HSH Nordbank is a commercial bank headquartered in Hamburg, Germany. Its core business, historically, included ship financing, private banking and corporate clients, and its operations spanned the globe including operations in Luxembourg, New York, London and Singapore.
By 2009, after losing close to 2.8 billion euros in 2008, HSH was in trouble. With no one willing to partner with, much less acquire the bank, the government bailout of 13 billion euros, came with the understanding that more could be required.
It’s the classic tale of a bank gone bad. How do these things happen? You raise them… teach them right from wrong… and then one day they come home wearing a navy pinned-stripe suit and wingtips, talking about net present values and obsessing over ROI.
Usually, when a bank like this one goes bad, there were warning signs. First, it’s hidden fees on checking accounts, then a 29 percent bump on credit card interest, and before you know it, that nice, clean cut bank you once knew is hip deep in a mortgage-backed security, shooting credit default swaps, and talking up a synthetic CDO-squared like housing prices will never go down.
As is often the case, it could be that HSH started going downhill after it started hanging out with a certain unsavory element… bankers from the short side of the trade… or in other words, when Goldman Sachs alum, J.C. Flowers, bought a 24 percent stake in HSH… followed by UBS arriving on the scene hawking its wares.

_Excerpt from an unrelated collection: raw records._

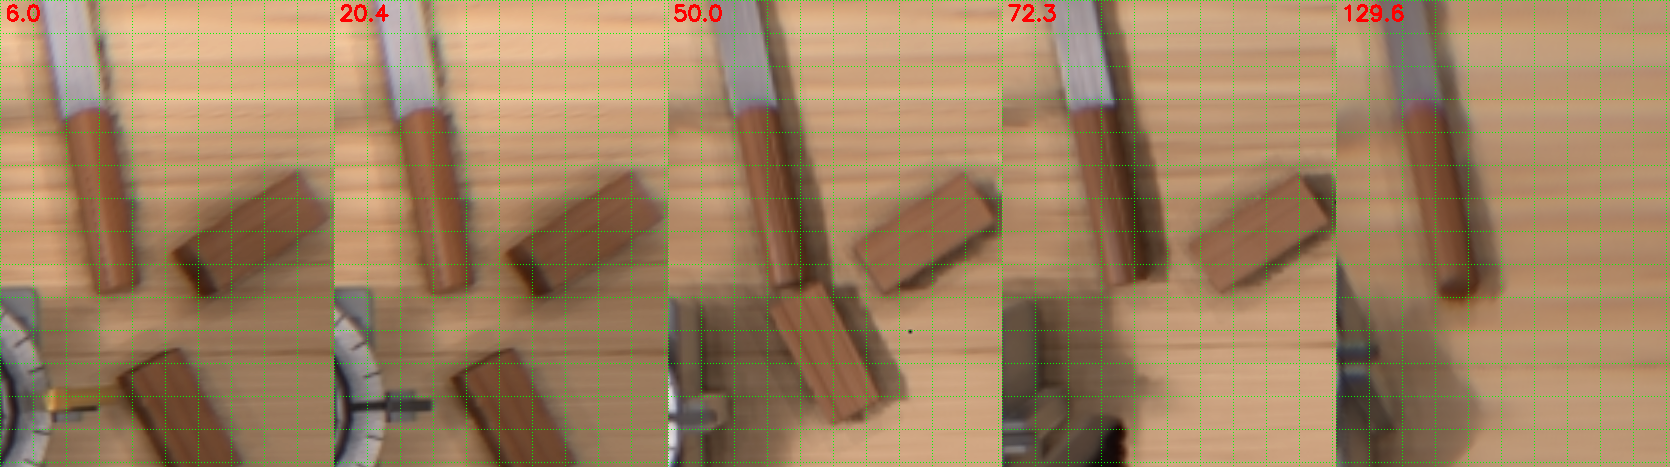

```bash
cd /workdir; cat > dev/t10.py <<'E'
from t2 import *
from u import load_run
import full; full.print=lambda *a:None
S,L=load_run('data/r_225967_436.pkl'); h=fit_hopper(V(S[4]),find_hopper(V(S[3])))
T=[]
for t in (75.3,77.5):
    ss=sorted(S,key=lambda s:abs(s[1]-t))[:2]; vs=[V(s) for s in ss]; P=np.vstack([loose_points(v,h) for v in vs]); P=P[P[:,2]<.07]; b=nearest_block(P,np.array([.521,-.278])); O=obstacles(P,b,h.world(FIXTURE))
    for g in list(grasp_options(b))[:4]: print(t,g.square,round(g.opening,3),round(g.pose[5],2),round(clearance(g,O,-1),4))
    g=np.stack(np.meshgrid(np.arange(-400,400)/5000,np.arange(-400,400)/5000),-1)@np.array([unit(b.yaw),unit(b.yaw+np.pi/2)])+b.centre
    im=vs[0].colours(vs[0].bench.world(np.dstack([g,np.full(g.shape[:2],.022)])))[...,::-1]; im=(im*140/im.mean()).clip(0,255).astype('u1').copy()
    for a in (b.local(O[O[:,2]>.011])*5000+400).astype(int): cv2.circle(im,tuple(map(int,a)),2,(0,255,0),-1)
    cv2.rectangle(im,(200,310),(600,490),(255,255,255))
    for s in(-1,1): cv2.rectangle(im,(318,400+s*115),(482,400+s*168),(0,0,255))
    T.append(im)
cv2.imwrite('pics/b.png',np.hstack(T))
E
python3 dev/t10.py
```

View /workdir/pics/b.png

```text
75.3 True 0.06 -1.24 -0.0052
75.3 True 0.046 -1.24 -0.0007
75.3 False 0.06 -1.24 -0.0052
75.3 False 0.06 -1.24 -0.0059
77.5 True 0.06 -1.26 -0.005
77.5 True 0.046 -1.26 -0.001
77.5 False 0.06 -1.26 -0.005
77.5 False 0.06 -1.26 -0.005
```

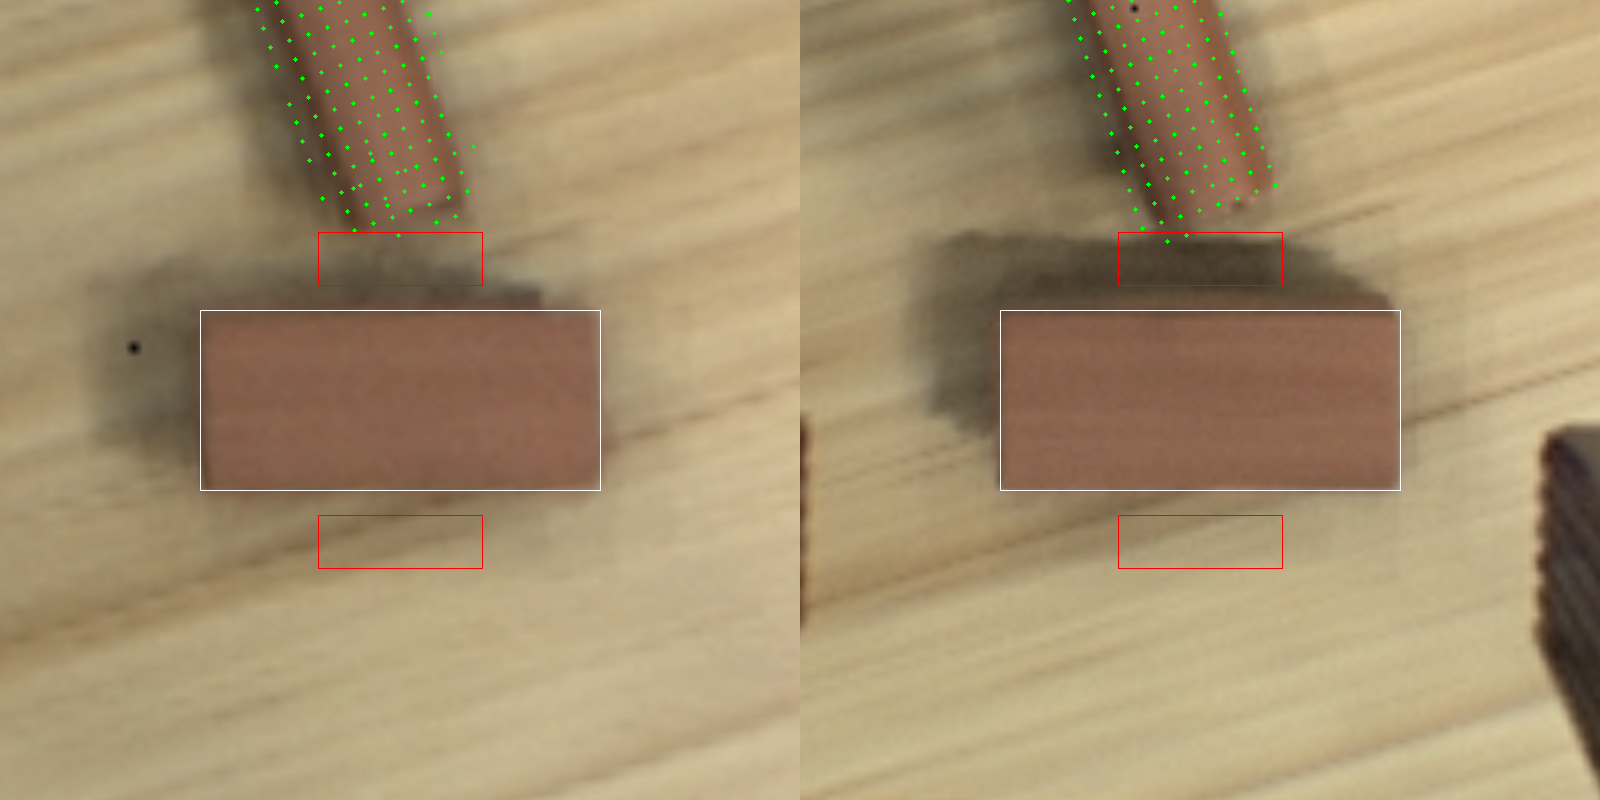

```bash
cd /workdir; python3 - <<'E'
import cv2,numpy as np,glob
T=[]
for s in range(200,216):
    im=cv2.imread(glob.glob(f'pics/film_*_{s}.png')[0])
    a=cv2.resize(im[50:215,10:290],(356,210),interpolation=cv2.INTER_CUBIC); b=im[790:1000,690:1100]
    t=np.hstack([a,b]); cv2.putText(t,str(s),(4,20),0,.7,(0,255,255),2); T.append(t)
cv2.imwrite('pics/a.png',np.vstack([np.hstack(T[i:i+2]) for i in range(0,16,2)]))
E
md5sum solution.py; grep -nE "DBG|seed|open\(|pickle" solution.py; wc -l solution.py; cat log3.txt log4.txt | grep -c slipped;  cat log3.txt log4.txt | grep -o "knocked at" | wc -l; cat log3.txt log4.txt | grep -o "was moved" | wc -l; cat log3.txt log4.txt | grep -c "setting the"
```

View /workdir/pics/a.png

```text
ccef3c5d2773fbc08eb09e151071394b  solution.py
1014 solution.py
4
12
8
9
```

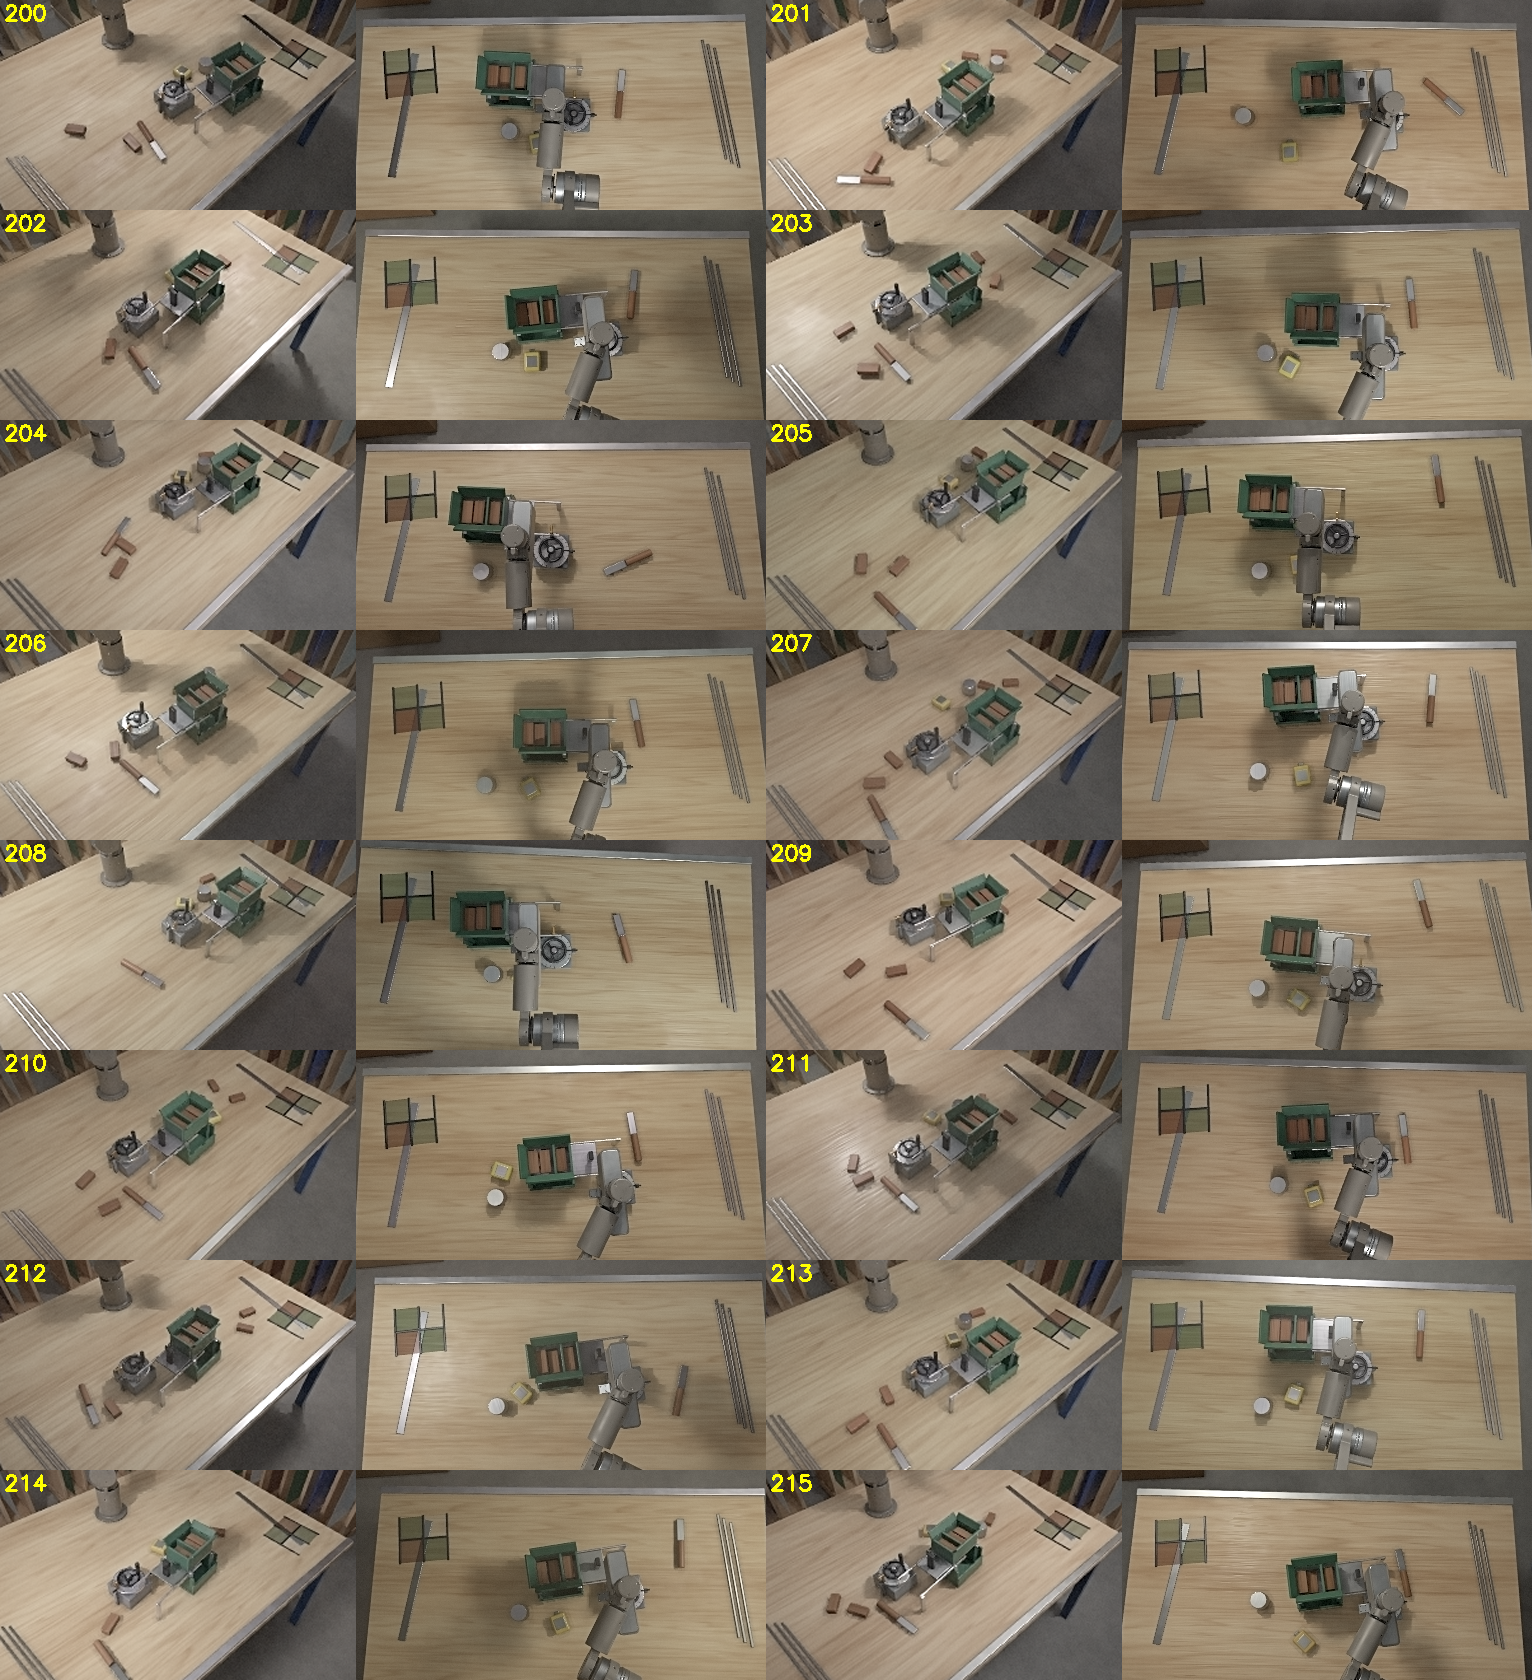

Next thing anyone knew, HSH was agreeing to act as the “protection seller for the trade,” and “assume exposure to the first $500 million of losses on a $3 billion portfolio of US real-estate-linked securities,” in return for premiums paid by UBS… who was actively managing the underlying pool of assets.
And baby, that’s a long way from financing a ship or helping rich people with their banking needs. (It reminds me of Warren Buffett talking about how he never invests in companies whose products he doesn’t understand, and why it’s probably a good rule of thumb.)
Referred to as the “North Street” transaction, for the first six years no credit events occurred in the reference pool, and HSH collected the full interest due on its notes. But in 2008… as stated in the German bank’s complaint… as the financial crisis intensified, credit events spiked to the extent that HSH lost almost all of its $500 million investment.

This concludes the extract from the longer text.